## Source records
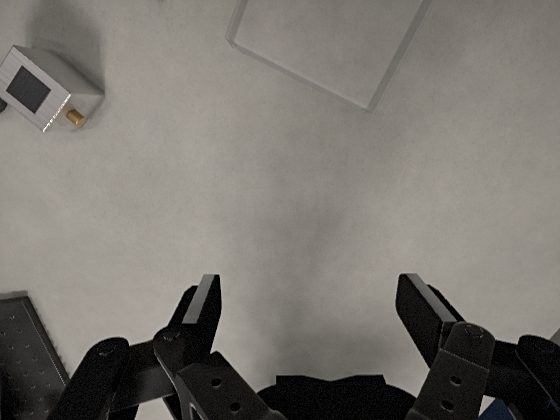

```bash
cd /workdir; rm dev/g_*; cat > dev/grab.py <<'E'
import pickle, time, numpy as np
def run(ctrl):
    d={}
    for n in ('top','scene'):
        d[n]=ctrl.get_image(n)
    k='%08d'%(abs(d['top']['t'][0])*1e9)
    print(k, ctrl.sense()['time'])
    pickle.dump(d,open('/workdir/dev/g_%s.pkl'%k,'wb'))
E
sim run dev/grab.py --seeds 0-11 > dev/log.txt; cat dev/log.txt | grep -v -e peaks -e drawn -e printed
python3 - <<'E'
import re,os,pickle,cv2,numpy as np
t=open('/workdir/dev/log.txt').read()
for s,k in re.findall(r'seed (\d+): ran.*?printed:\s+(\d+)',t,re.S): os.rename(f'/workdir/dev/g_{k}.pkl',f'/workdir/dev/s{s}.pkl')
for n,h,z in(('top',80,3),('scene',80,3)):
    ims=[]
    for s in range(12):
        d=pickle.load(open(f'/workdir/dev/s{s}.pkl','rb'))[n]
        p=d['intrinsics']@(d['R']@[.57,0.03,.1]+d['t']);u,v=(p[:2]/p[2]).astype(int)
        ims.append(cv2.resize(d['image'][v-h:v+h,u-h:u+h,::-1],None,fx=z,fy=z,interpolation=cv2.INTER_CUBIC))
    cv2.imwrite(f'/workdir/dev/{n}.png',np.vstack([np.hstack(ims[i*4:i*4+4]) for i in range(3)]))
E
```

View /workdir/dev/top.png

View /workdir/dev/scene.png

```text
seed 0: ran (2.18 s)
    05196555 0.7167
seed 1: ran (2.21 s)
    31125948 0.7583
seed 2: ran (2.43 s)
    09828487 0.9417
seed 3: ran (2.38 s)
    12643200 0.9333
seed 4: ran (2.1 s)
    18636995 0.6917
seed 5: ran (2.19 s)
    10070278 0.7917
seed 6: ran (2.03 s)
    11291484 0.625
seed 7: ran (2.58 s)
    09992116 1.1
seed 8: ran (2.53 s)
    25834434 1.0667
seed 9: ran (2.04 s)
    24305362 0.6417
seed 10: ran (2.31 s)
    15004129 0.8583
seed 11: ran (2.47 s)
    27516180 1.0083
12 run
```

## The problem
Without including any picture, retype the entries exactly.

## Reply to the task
```bash
cd /workdir; rm dev/g_*; cat > dev/grab.py <<'E'
import pickle, time, numpy as np
def run(ctrl):
    d={}
    for n in ('top','scene'):
        d[n]=ctrl.get_image(n)
    k='%08d'%(abs(d['top']['t'][0])*1e9)
    print(k, ctrl.sense()['time'])
    pickle.dump(d,open('/workdir/dev/g_%s.pkl'%k,'wb'))
E
sim run dev/grab.py --seeds 0-11 > dev/log.txt; cat dev/log.txt | grep -v -e peaks -e drawn -e printed
python3 - <<'E'
import re,os,pickle,cv2,numpy as np
t=open('/workdir/dev/log.txt').read()
for s,k in re.findall(r'seed (\d+): ran.*?printed:\s+(\d+)',t,re.S): os.rename(f'/workdir/dev/g_{k}.pkl',f'/workdir/dev/s{s}.pkl')
for n,h,z in(('top',80,3),('scene',80,3)):
    ims=[]
    for s in range(12):
        d=pickle.load(open(f'/workdir/dev/s{s}.pkl','rb'))[n]
        p=d['intrinsics']@(d['R']@[.57,0.03,.1]+d['t']);u,v=(p[:2]/p[2]).astype(int)
        ims.append(cv2.resize(d['image'][v-h:v+h,u-h:u+h,::-1],None,fx=z,fy=z,interpolation=cv2.INTER_CUBIC))
    cv2.imwrite(f'/workdir/dev/{n}.png',np.vstack([np.hstack(ims[i*4:i*4+4]) for i in range(3)]))
E
```

View /workdir/dev/top.png

View /workdir/dev/scene.png

```text
seed 0: ran (2.18 s)
    05196555 0.7167
seed 1: ran (2.21 s)
    31125948 0.7583
seed 2: ran (2.43 s)
    09828487 0.9417
seed 3: ran (2.38 s)
    12643200 0.9333
seed 4: ran (2.1 s)
    18636995 0.6917
seed 5: ran (2.19 s)
    10070278 0.7917
seed 6: ran (2.03 s)
    11291484 0.625
seed 7: ran (2.58 s)
    09992116 1.1
seed 8: ran (2.53 s)
    25834434 1.0667
seed 9: ran (2.04 s)
    24305362 0.6417
seed 10: ran (2.31 s)
    15004129 0.8583
seed 11: ran (2.47 s)
    27516180 1.0083
12 run
```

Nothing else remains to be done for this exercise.